Everyone likes to save money, but when it comes to insuring your most valuable assets saving a little now can cost you a great deal later if your insurance doesn't reflect the true replacement value of your home and its contents and you suffer loss or damage.

The basic principle of home and contents insurance is it lets a large group of people pool their money to cover against the possibility of loss or damage so the few people who actually suffer misfortune can draw from that pool to repair or rebuild.

Your insurance rate is set on the premise that the Insurance Company is insuring the whole building, not just the part most likely to be damaged. It follows if the sum insured is less than it should be to fully rebuild your home or to replace your belongings at today's prices, you are determined to be under-insured. You're not making a fair and sufficient contribution to the insurance pool and any recovery from the pool must therefore be in proportion to the amount contributed.

Your policy includes an Average Clause which is standard for the industry. It determines the rate at which your claim may be reduced. For example, if you insure a building for $500,000 and the actual cost of replacing the building at current rates is $600,000, you are under-insured by $100,000 or 16.67% of the actual reinstatement value. Any claim you make will therefore be reduced by this percentage and you are determined to be self-insured for the difference.

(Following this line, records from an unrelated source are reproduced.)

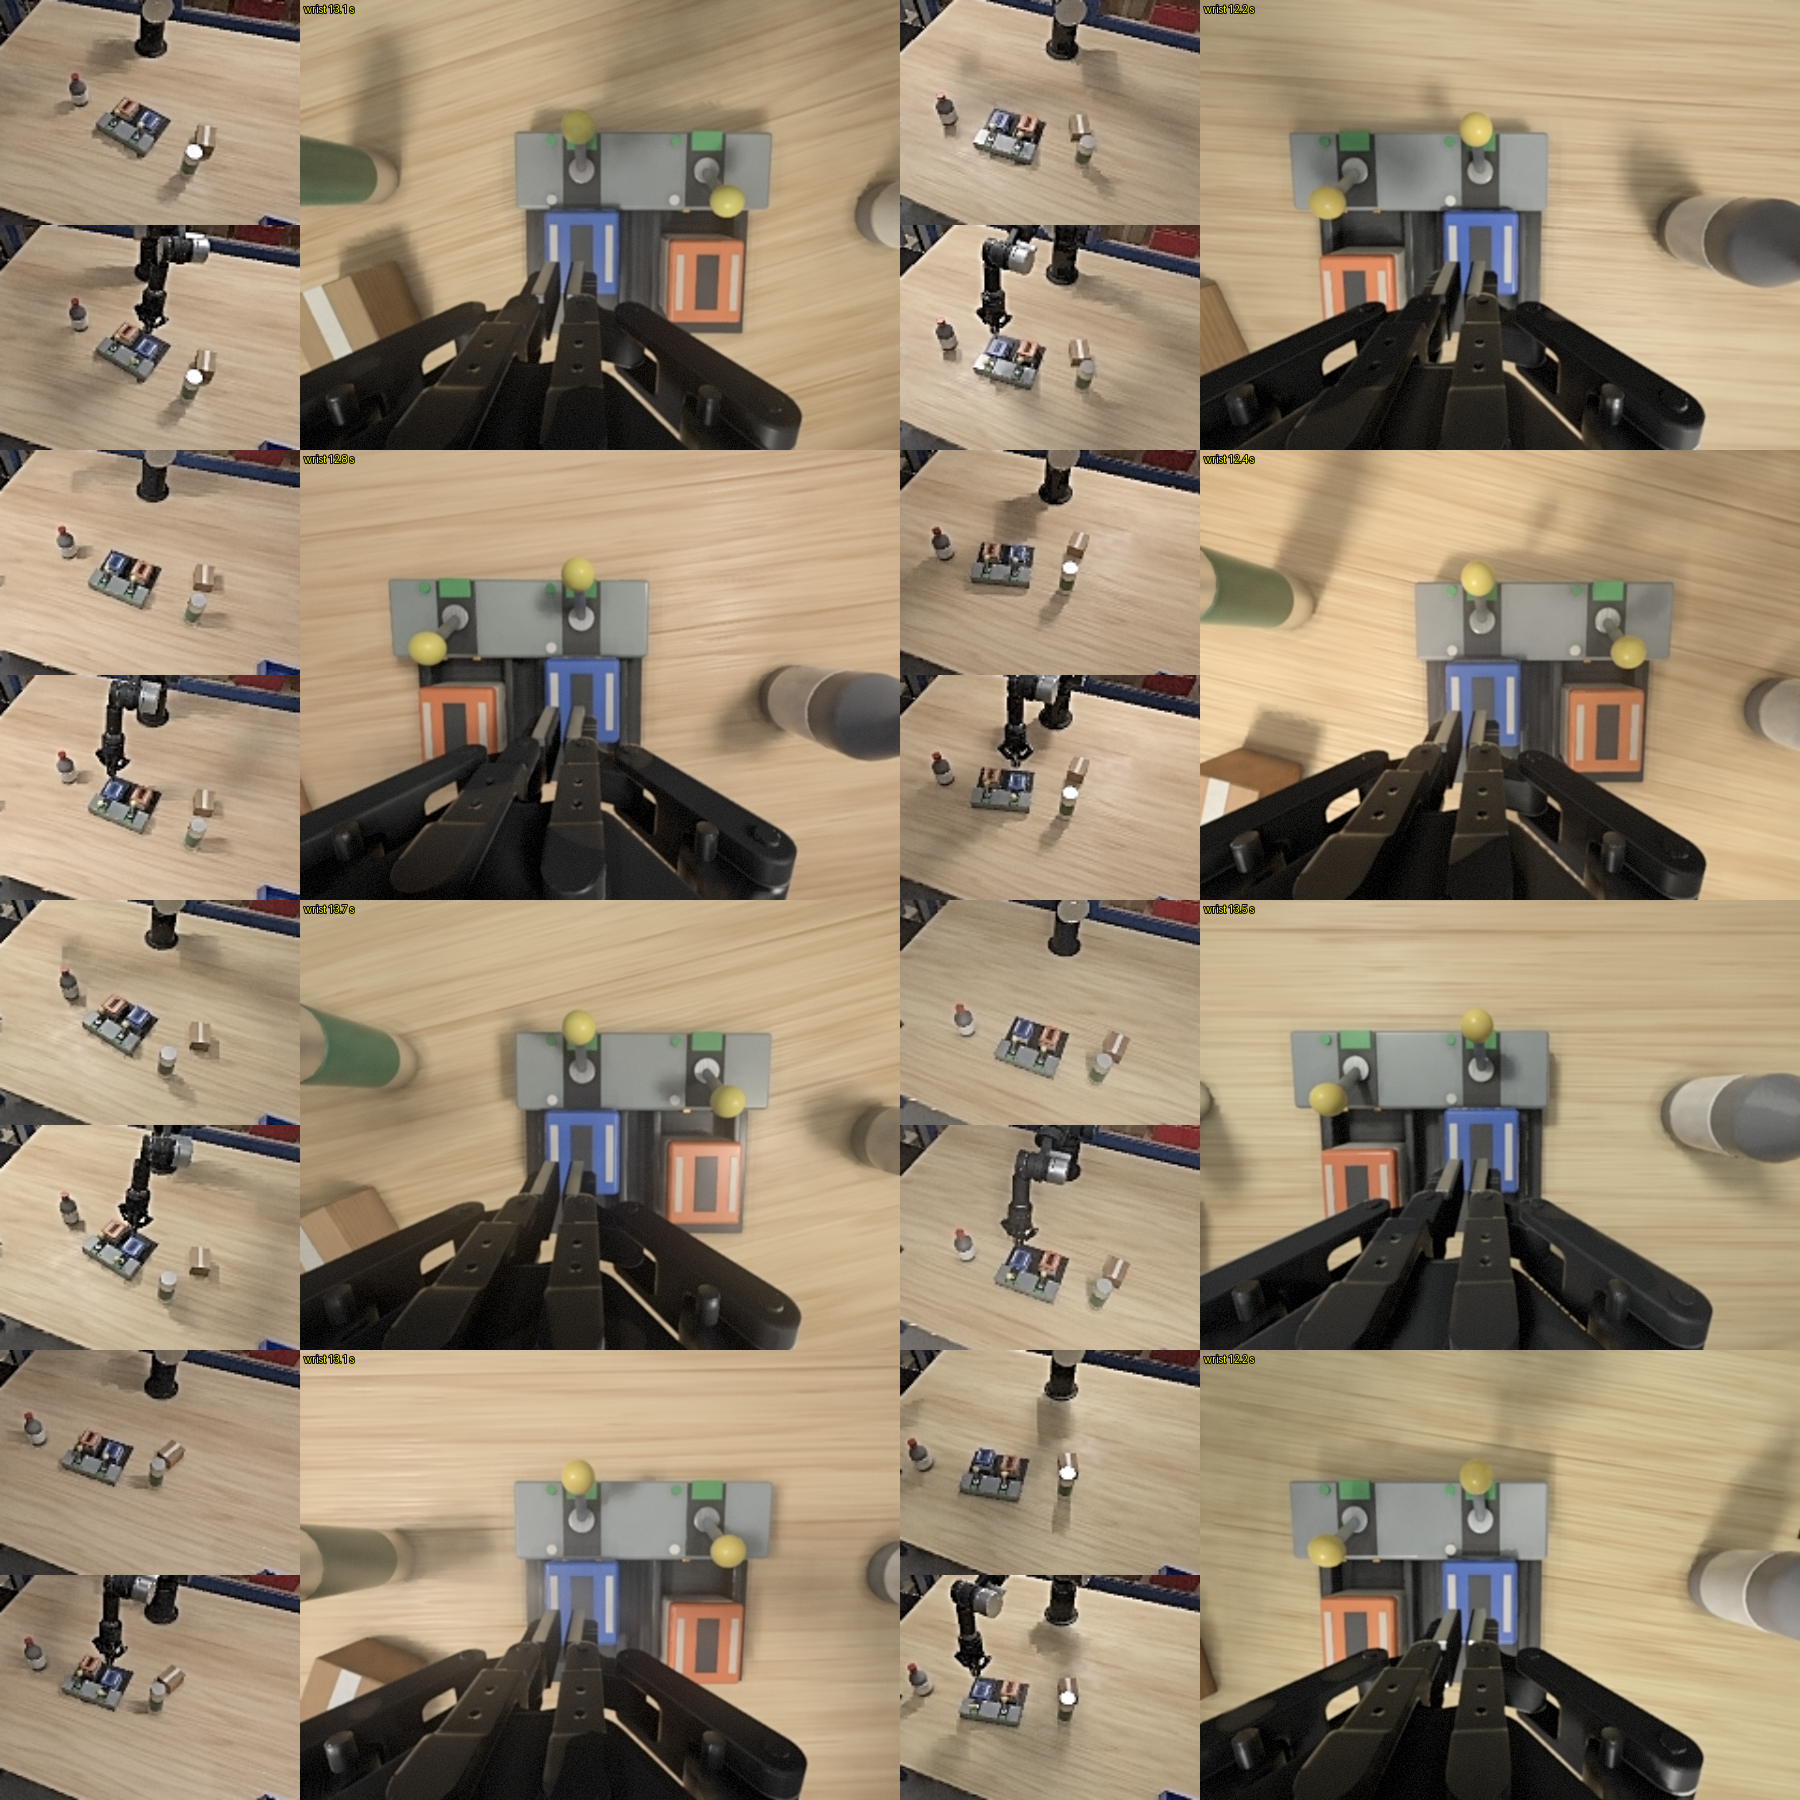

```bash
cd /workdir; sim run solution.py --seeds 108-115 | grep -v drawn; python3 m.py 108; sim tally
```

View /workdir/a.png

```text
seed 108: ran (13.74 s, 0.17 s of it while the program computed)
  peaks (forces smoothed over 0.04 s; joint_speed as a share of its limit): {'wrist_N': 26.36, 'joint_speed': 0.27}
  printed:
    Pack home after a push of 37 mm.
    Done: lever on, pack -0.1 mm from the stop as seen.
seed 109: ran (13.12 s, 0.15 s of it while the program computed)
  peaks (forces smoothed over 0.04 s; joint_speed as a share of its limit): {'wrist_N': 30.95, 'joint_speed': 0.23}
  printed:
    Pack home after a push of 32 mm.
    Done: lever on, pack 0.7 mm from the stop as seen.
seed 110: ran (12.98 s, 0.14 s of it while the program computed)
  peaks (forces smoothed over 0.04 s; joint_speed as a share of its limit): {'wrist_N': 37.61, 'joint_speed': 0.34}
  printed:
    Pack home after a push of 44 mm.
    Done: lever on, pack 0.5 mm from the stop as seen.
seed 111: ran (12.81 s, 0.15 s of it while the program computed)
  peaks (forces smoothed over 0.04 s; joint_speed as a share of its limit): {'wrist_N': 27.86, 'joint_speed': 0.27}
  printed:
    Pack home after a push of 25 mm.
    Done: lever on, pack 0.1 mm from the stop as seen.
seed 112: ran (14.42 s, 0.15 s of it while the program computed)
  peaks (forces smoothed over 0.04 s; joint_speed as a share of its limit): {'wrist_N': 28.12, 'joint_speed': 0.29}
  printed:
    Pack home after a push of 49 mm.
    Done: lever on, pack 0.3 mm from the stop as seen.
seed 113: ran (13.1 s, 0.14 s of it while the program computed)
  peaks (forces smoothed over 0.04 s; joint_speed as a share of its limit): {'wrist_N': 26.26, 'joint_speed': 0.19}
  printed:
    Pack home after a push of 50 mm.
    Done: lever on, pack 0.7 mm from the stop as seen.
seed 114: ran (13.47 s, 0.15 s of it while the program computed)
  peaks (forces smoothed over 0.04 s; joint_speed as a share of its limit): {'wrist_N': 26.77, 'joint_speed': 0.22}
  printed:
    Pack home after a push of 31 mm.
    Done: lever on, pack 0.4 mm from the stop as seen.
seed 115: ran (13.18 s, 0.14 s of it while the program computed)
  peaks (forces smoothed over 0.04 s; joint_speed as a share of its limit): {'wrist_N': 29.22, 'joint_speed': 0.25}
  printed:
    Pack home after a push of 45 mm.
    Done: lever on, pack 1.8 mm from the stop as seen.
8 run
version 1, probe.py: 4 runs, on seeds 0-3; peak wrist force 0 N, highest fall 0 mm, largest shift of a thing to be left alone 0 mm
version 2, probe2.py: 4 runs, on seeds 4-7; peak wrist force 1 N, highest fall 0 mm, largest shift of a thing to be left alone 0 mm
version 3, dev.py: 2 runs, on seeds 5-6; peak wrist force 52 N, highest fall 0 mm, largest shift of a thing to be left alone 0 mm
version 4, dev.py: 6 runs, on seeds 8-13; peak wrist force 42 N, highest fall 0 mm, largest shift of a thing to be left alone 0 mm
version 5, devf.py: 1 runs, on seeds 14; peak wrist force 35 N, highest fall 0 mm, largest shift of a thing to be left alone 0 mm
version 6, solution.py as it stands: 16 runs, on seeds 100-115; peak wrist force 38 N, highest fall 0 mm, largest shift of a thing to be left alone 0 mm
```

Using this formula, if you suffer partial damages valued at $60,000, for example, your claim settlement will be reduced by $10,000 (16.67% of $60,000), and could be further reduced by policy deductibles. You will receive a maximum settlement of $50,000 and will be out-of-pocket for the remainder.

It's an unfortunate fact that most people who under-insure simply underestimate the true value of their home and contents or they fail to recognize the rising replacement value of their property over time and don't increase their policy accordingly.

The basic sum you insure needs to be established correctly to avoid the application of the Average Clause in the event of a loss. We recommend a professional valuation or appraisal be carried out whenever you're taking out a new policy or renewing an existing one. Your N.U.C.A. agent can help you in getting in touch with an independent appraiser.